A group of researchers have demonstrated that miR-34a inhibits prostate cancer tumor-initiating cells by suppressing CD44, a cell surface protein prevalent on cancer cells. The research was conducted by scientists at the University of Texas MD Anderson Cancer Center and Mirna Therapeutics. miR-34a is one of eight miRNAs in preclinical development by the company.
“Our findings are the first to profile a microRNA expression pattern in prostate cancer stem cells and also establish a strong rationale for developing the microRNA miR-34a as a new treatment option for prostate cancer,” says senior author, Dean Tang, Ph.D., professor in MD Anderson's department of molecular carcinogenesis.
The paper, “The microRNA miR-34a inhibits prostate cancer stem cells and metastasis by directly repressing CD44,” is published in Nature Medicine.

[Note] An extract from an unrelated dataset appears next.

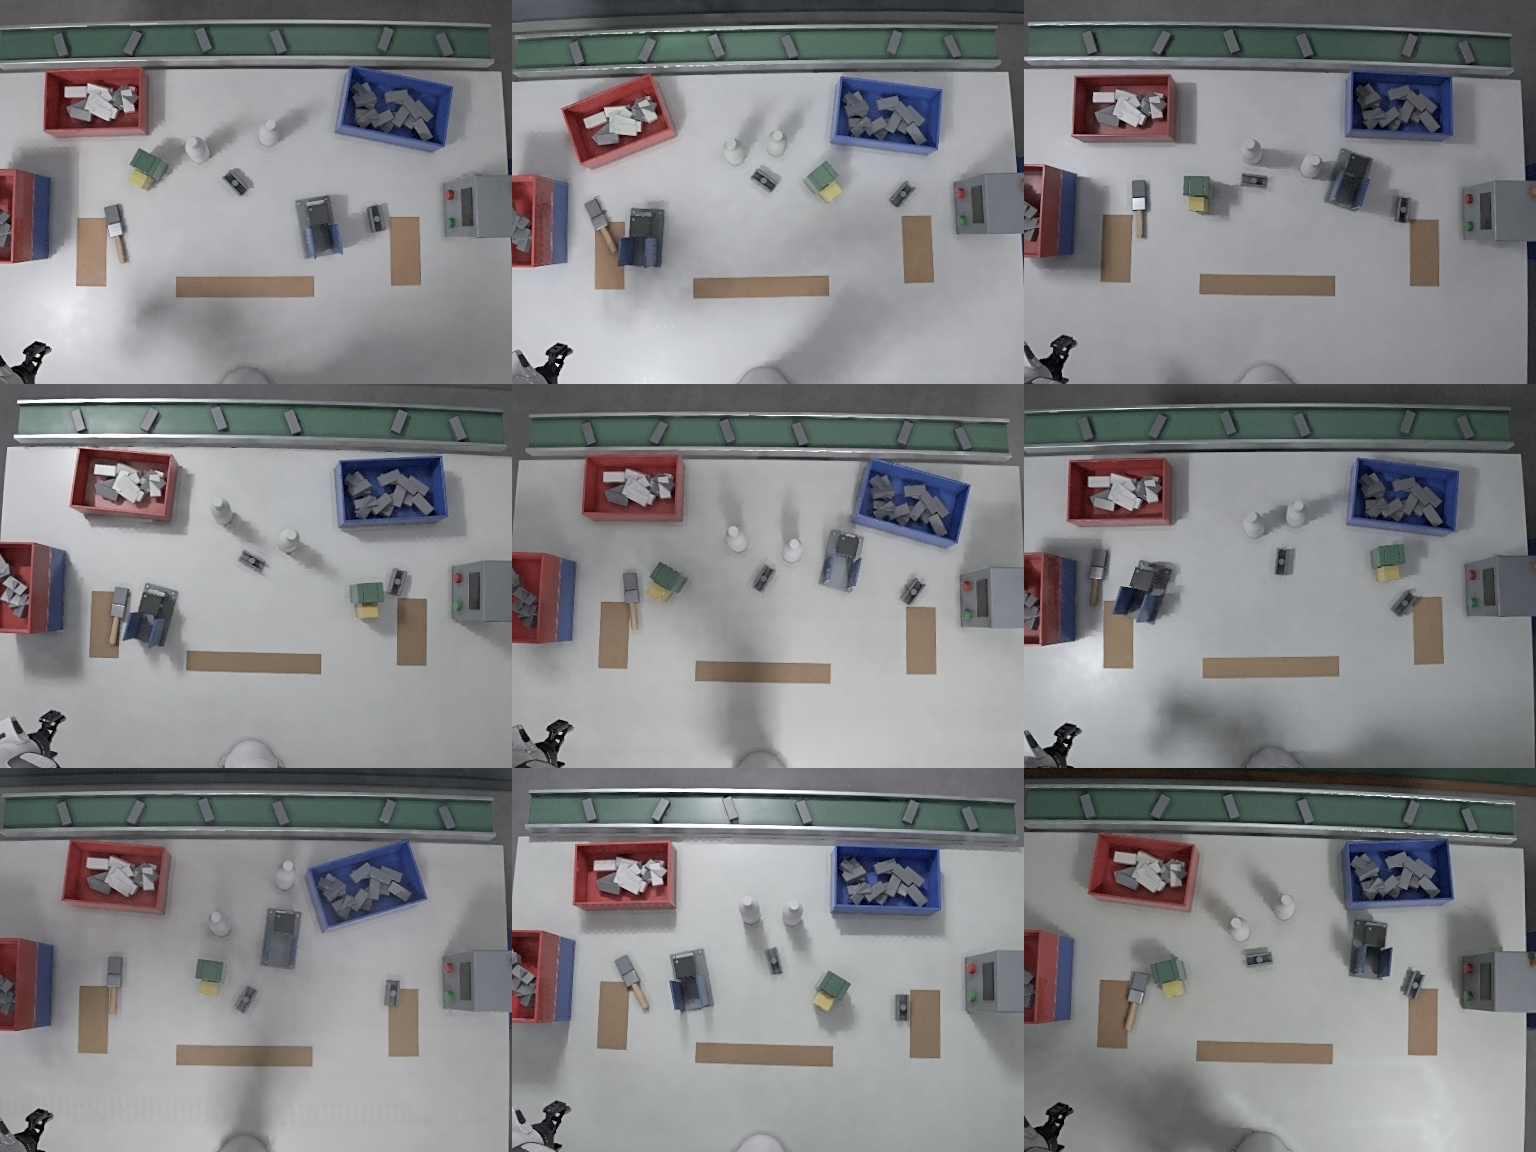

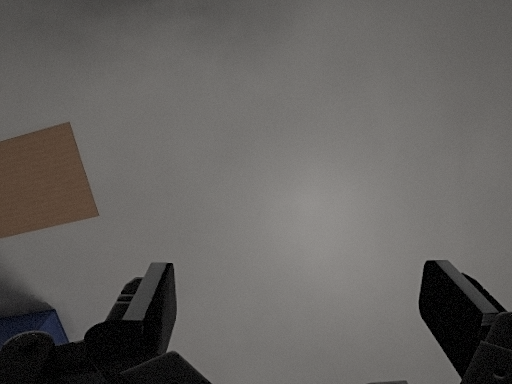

The study demonstrated that miR-34a was under-expressed in CD44+ prostate cancer cells purified from xenograft and primary tumors. Enforced expression of miR-34a in bulk or purified CD44+ prostate cancer cells inhibited clonogenic expansion, tumor regeneration, and metastasis.
When miR-34a antagomirs were expressed in CD44- cancer cells, tumor development and metastasis was promoted. Also, when miR-34a was systemically delivered, it inhibited prostate cancer metastasis and extended the survival of tumor-bearing mice. The researchers concluded that miR-34a is a key negative regulator of CD44+ prostate cancer cells.
“CD44 has long been linked to promotion of tumor development and, especially, to cancer metastasis,” says Dr. Tang. “Many cancer stem cells over-express this surface adhesion molecule. Another significant finding from our study is identifying CD44 itself as a direct and functional target of miR-34a.”